The Centre for Shared Education, led by Professor Joanne Hughes MBE at Queens University Belfast, advocates shared education as a model for promoting inter-relations through education. This model accepts the existence of schools divided on ethnic or religious lines as understandable and legitimate expressions of difference in divided and plural societies whilst at the same time adopting a critical-reflective approach.
The Chair seeks to promote collaboration with the aim of delivering educational benefits to learners and promoting the efficient and effective use of resources. The key principles of their work include promoting equality of opportunity, good relations, equality of identity, respect for diversity and community cohesion.
The Centre delivers its vision through three core strands of interlinked activities: research (examining the processes and outcomes of shared education); intervention (assisting in the development and delivery of shared education interventions in schools); education and training (developing and providing training and resources for shared education).

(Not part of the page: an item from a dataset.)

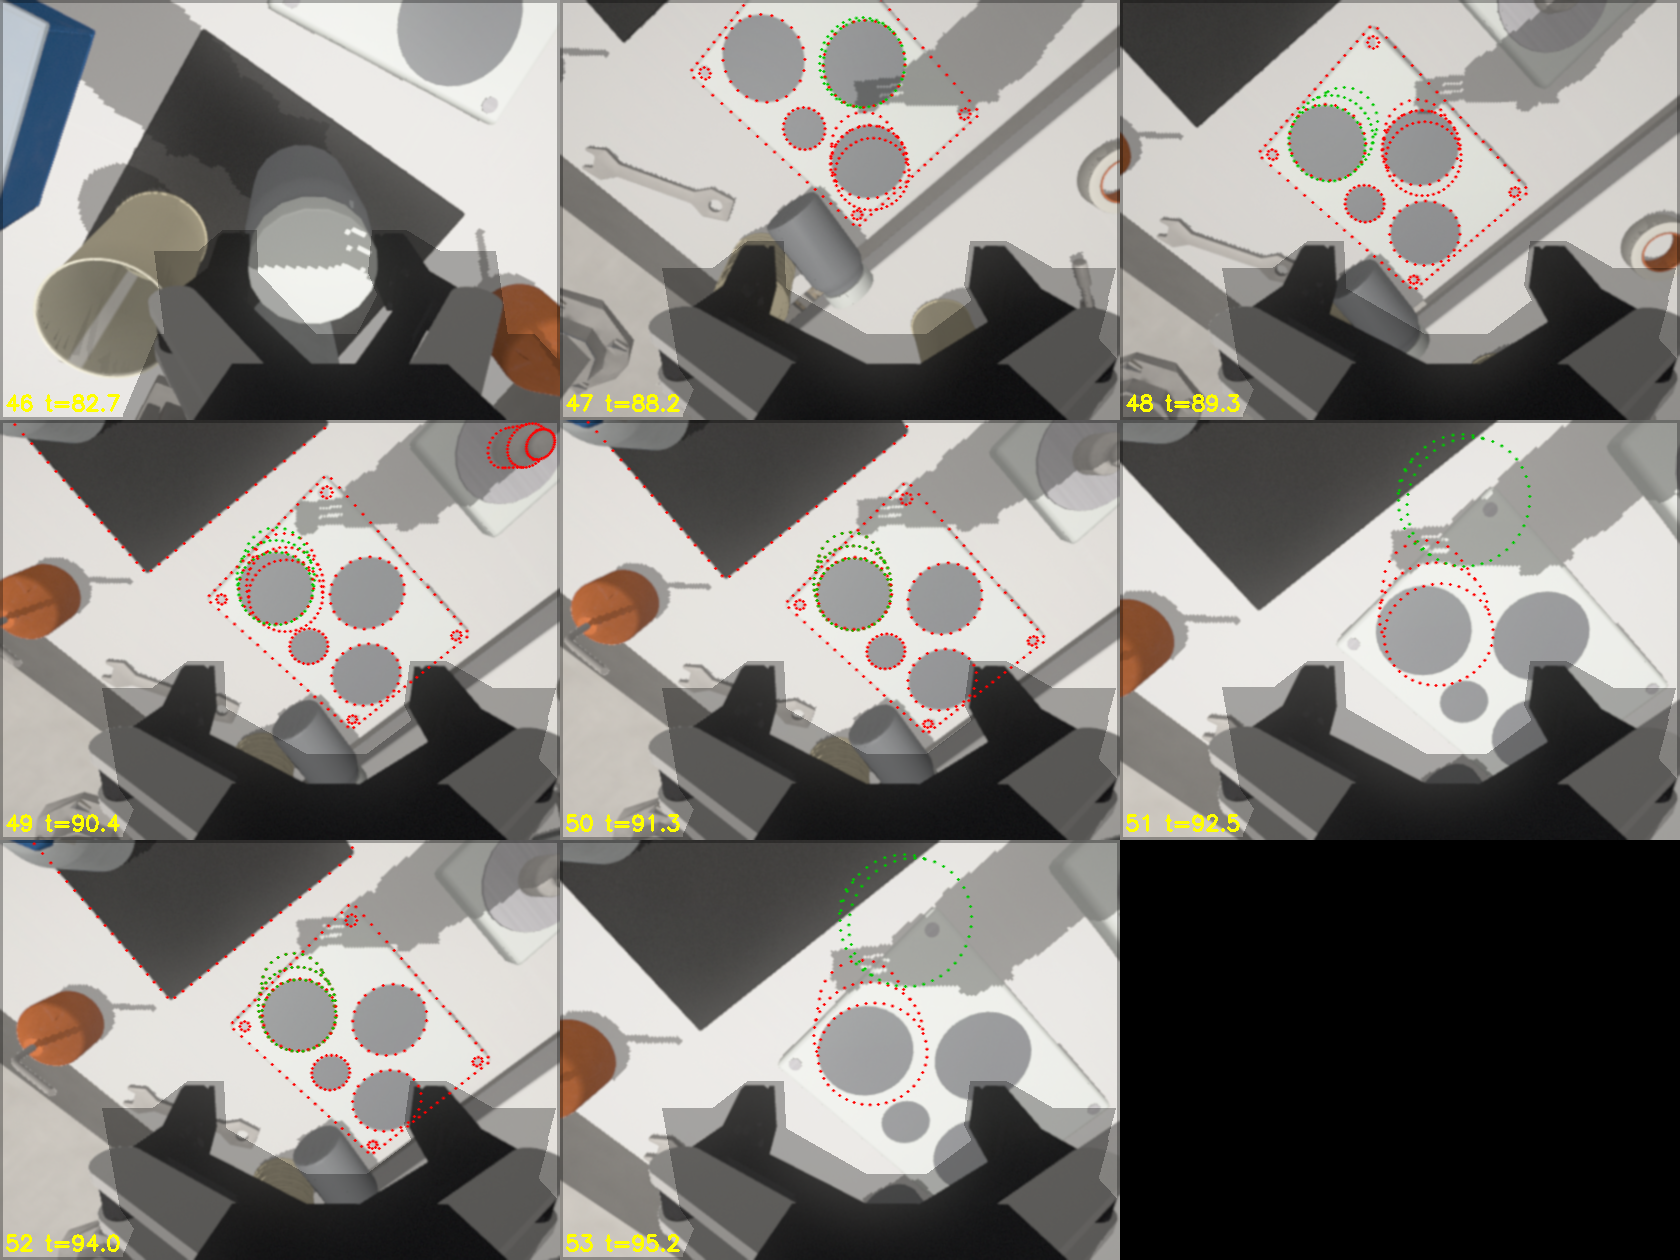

Professor Joanne Hughes is Director of the Centre for Shared Education at Queen’s and has led more than 20 research projects on the theme of shared education. In 2019, her work was recognised in a Queen’s Anniversary Prize, awarded to Queen’s University for Shared Education, and she has advised Government Officials and Ministers internationally on the development of policies and interventions to promote good relations in schools.
From 2010-2014 she was editor of the prestigious British Educational Research Journal and has served on the Executive Council of the British Educational Research Association from 2012-2017. In 2019 she was appointed to the international Learner Research Network Advisory Board.